Steam enveloped me as I poured water over coffee granules. The smell was calming and with a mug of coffee in one hand and a lit cigarette in the other, I grabbed a few moments of peace before facing whatever waited in Vivienne’s room. I kept looking at the clock. Time had never seemed important before. If I had to be somewhere, a rally or protest or even a party, someone would remind me. I noticed a calendar attached to the back of the kitchen door and wandered over to it. It still displayed February. Notes were scribbled all over the page, plans Mother had made. It was probably February when Tomas first wrote about Vivienne’s brea
kdown. Four months or more had passed since then. During that time I was only vaguely aware of this family; my friends in London were my life. Now I found myself, once again, stuck in this insane asylum, never knowing what might happen next, except this time Vivienne was not my gaoler, but a fellow inmate. I wondered whether this was how Vivienne had felt, whether the same ghosts had haunted her and how she had coped. Any better than me?
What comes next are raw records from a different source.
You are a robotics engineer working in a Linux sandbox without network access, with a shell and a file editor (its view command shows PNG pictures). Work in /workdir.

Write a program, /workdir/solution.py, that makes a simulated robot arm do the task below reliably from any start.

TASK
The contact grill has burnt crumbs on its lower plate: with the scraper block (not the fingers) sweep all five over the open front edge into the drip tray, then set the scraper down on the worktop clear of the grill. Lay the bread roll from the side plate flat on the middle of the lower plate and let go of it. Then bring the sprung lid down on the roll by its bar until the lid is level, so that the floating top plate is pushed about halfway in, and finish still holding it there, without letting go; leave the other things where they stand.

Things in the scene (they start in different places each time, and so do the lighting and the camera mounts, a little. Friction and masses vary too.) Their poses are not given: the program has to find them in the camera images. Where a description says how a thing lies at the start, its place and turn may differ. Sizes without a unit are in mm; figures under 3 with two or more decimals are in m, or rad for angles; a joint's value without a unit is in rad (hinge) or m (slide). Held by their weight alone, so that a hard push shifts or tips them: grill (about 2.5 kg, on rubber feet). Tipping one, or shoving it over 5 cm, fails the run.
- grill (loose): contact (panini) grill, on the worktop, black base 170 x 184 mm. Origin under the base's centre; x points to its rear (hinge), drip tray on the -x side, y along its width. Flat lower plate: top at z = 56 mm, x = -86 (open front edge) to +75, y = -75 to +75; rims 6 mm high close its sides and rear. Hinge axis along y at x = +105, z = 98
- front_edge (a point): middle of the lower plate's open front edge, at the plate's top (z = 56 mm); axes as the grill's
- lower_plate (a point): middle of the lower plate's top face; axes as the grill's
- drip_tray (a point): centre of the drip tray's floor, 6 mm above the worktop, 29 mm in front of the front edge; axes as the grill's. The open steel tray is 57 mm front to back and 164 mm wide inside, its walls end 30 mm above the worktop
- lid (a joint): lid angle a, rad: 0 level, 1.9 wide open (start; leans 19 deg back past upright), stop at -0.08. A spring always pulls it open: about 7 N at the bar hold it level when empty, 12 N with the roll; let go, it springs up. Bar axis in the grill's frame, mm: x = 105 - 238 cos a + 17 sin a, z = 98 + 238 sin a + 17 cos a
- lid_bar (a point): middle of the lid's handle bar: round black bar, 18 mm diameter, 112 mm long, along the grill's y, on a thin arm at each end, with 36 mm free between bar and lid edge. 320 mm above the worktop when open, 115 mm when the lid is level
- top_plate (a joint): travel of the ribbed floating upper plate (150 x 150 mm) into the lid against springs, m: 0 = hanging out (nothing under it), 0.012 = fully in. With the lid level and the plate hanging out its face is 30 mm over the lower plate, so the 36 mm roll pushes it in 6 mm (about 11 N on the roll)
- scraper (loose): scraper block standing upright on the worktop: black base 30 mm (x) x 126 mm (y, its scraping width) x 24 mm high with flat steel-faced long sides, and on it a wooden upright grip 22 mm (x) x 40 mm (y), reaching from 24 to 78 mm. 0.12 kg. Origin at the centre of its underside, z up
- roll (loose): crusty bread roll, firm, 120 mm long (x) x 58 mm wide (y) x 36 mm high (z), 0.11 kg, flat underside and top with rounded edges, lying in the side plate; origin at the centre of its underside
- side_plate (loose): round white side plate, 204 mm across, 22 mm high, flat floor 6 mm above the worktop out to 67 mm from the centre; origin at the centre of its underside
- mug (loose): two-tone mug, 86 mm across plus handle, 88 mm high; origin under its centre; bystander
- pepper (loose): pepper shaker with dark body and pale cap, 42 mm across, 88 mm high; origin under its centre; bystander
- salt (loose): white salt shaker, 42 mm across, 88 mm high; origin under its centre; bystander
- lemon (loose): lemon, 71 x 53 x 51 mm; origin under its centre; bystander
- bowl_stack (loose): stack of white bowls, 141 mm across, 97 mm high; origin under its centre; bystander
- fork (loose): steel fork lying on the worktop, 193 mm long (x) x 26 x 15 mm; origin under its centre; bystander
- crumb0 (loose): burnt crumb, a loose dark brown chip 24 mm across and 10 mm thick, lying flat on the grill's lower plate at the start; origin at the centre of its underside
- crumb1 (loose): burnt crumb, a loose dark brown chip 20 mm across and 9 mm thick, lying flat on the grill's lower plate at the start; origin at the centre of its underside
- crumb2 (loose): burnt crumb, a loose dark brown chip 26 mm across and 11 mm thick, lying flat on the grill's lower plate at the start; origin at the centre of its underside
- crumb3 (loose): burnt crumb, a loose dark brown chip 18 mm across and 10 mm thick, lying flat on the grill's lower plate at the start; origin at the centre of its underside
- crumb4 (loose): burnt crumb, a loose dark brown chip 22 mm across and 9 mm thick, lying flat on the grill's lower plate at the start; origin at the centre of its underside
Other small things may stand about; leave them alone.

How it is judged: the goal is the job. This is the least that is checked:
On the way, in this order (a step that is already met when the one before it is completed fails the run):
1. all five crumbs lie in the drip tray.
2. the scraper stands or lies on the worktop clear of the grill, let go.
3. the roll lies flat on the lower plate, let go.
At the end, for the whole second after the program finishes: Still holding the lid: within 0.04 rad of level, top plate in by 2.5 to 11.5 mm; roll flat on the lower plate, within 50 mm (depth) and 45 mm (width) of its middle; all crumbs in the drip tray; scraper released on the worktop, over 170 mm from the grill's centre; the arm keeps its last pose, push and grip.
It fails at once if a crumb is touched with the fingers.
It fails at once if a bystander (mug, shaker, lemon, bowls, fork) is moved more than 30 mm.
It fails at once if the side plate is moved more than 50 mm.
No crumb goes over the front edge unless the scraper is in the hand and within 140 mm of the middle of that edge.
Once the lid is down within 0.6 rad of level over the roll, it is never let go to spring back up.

I unhooked the calendar, looking for a moment at the ballet dancers in the photograph, so serene yet so sad, their beautiful costumes masking the pain of each movement. I folded back the pages until I reached June. I wondered what day it was and guessed it was Monday and the latter half of the month. In the space under the 21st of June was scribbled Tomas’s birthday. I wondered whether I had missed it, or whether it would be soon. I remembered making arrangements to be somewhere, Scott’s place. Perhaps that was today? I scribbled a note for Chrissie, grabbed my rucksack and headed out of the house.
The day was hot again. Scott led me into the garden and poured a glass of minted water. I saw the tree near the wall, exactly as I had that first day when the bricks became glass.
‘What a beautiful tree. What do all the ribbons mean?’
‘They’re offerings. If I ask for something I give something back. It’s a very old oak. Full of power. Touch it.’
We wandered down the garden path and stood in front of the wide trunk. Scott’s slim hand extended towards it. I watched him, searching his expression for any trace of mockery, but found none. My palms tingled in expectation. The wide branches were full of leaves and ribbons. I reached out to touch its rough bark. It felt cool in spite of the sunshine, shaded by its leafy canopy. Scott smiled in approval and I pressed my cheek against the dragon-scales bark and felt a soft, slow heartbeat, so slow I could hardly distinguish when it began or ended, nevertheless I was convinced I could hear it. Pressing my whole body against the tree, I slow danced with nature. Tears washed my face. Beneath the salty wetness I was beaming.